I interviewed David McCartney – one of the officials reportedly let go – in July about two spills that took place earlier this summer, including one that went unreported to council until more than a month after the fact. “We screwed up,” was McCartney’s explanation at the time, recounting that after requesting a volume estimate on how much sewage had overflowed, various vacations and “one thing and another” led to the oversight.

Clearly, there were a lot of “screw ups” on staff’s part that contributed to the mess the city is currently wading in – nine more spills over the past decade have recently come to light, and late last week the city plead guilty to provincial charges related to the 2006 overflow.

But the city can’t stop there. Firing staffers who didn’t do their jobs – the most tangible action they could have taken – is fine for a first step, but it’s little more than a public appeasement Band-Aid if they’re made the scapegoats of a major infrastructure concern.
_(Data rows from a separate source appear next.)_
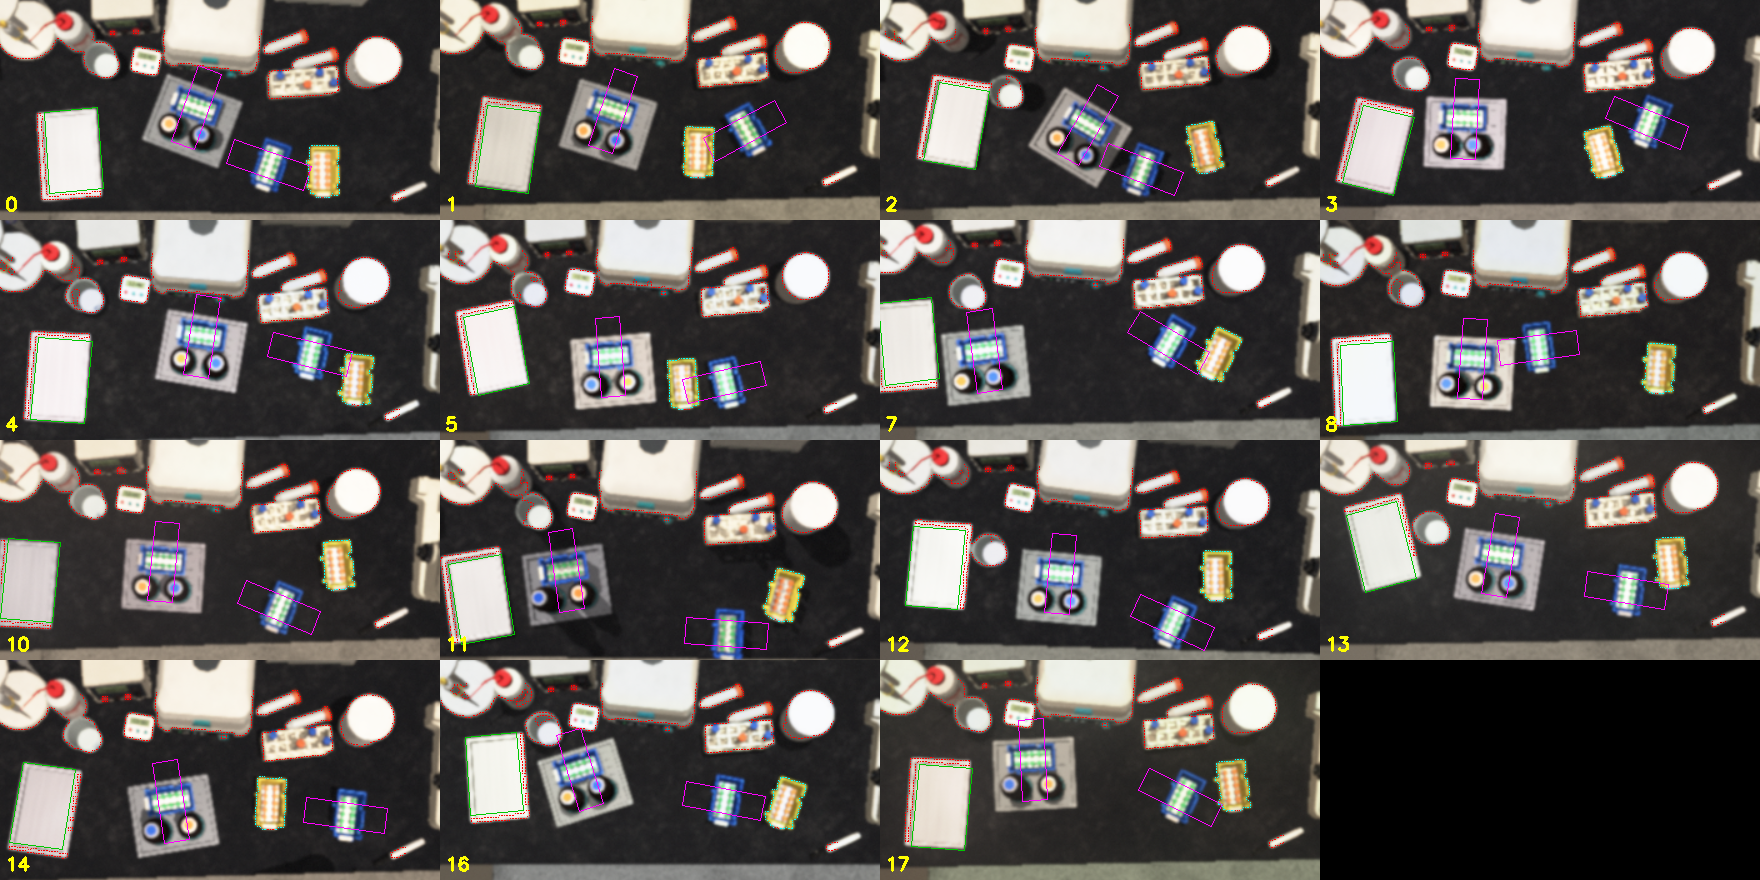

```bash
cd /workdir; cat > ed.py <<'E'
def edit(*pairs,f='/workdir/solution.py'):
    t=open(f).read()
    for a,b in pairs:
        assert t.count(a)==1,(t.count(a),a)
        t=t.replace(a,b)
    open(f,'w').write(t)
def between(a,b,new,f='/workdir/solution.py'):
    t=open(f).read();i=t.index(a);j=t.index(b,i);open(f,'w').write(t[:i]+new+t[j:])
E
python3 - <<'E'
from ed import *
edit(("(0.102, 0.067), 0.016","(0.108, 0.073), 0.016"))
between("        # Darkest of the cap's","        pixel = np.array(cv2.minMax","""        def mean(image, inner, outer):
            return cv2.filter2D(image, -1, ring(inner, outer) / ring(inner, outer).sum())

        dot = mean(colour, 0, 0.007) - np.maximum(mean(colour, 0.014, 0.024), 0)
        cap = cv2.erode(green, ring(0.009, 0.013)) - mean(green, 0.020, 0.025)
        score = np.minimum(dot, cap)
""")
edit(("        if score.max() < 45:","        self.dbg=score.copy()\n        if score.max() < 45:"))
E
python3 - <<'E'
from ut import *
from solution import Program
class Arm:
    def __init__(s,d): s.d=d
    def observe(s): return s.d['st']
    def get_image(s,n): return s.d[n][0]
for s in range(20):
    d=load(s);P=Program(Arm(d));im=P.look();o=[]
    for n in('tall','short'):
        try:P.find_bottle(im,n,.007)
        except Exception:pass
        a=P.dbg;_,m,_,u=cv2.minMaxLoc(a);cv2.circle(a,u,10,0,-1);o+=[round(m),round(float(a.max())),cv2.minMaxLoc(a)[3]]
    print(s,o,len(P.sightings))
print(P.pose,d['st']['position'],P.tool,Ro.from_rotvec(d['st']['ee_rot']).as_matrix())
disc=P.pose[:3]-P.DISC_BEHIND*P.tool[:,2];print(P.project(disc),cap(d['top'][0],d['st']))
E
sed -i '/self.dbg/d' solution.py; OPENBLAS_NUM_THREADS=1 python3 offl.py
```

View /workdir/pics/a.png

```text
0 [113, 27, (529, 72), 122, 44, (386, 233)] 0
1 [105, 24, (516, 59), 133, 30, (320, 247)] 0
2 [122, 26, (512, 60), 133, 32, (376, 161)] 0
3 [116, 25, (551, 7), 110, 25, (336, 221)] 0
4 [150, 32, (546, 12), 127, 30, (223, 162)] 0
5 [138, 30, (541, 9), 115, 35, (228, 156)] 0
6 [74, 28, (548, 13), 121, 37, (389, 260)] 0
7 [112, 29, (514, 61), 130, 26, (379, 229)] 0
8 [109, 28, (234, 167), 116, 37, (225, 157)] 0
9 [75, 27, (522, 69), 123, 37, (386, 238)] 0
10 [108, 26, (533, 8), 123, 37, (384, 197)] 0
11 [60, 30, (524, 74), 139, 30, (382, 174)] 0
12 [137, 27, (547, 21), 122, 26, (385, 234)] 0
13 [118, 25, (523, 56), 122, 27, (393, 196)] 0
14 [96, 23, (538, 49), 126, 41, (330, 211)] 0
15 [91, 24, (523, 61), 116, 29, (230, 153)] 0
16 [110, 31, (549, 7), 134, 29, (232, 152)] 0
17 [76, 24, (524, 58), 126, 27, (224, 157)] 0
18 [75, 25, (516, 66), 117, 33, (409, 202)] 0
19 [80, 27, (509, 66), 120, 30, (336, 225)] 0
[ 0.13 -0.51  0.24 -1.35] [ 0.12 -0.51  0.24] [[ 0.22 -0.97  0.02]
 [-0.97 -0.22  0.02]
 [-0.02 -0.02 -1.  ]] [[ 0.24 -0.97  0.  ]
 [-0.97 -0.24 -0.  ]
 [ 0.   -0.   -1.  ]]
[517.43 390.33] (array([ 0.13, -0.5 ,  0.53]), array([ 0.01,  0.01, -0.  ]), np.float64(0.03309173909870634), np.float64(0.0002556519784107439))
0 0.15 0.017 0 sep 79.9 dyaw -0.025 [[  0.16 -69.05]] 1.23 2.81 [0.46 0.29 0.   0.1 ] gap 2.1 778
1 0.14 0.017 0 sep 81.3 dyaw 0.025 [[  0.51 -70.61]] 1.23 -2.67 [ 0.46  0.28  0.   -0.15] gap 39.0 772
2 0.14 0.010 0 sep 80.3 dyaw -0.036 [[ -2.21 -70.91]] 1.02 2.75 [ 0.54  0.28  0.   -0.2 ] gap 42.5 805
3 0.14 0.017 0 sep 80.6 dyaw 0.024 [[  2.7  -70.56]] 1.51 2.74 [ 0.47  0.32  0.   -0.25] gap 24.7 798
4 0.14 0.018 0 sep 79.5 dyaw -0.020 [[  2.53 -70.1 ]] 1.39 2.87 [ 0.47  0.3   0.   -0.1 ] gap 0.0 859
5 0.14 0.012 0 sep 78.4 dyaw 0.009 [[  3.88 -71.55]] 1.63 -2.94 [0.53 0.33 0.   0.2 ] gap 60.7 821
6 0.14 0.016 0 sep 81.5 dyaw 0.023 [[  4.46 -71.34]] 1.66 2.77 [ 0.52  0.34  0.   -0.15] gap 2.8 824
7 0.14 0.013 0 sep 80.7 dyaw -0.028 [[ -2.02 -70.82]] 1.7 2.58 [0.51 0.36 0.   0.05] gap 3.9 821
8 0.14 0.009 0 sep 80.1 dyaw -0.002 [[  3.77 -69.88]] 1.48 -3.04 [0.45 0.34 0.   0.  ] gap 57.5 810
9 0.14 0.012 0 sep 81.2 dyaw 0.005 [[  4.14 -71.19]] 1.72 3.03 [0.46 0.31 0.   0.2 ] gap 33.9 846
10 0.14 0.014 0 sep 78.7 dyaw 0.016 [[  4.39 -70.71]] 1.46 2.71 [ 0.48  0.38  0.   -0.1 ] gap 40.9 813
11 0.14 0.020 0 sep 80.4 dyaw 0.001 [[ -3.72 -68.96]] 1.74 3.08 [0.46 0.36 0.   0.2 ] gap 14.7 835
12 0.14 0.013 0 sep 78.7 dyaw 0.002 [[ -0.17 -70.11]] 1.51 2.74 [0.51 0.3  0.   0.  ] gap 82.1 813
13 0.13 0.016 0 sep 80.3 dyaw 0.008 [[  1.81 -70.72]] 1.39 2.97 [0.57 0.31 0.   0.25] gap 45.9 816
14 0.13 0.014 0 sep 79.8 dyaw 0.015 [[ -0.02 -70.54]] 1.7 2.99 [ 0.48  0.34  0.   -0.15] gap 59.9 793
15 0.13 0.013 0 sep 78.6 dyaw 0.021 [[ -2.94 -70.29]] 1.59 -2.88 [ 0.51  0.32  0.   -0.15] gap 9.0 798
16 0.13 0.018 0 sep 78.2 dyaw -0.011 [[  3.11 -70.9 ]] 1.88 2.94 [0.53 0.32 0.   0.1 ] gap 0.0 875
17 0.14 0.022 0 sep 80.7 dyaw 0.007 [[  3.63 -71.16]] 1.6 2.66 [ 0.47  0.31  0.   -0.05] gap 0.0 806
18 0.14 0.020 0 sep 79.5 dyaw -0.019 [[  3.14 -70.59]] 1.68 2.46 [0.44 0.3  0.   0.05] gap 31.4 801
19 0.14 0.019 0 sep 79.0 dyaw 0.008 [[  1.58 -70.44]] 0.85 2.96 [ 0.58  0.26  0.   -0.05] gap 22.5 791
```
This is a systemic issue, in more than one way. Obviously the combined sewer system at the heart of the problem will be a pricey fix, and one the city will eventually have to deal with – hopefully in the near future. (The money being injected into the sewage issue by all three levels of government – $33 million from the feds, $35 million from provincial infrastructure cash and $32 million from the city – is heartening, and a step in a more long-term direction.)

However, it seems the city has also been perpetuating a cycle of poor management, unaccountability and sloppy practices for at least a decade when it comes to sewage overflows, embodied in their employee ranks.

Getting rid of the weak professional links in keeping Ottawa’s waterways clean – fine. But the city must also ensure that an overall staffing and management solution is on the agenda, to make sure the buck stops with these most recent dismissals and that another generation of city employees doesn’t make the same mistakes.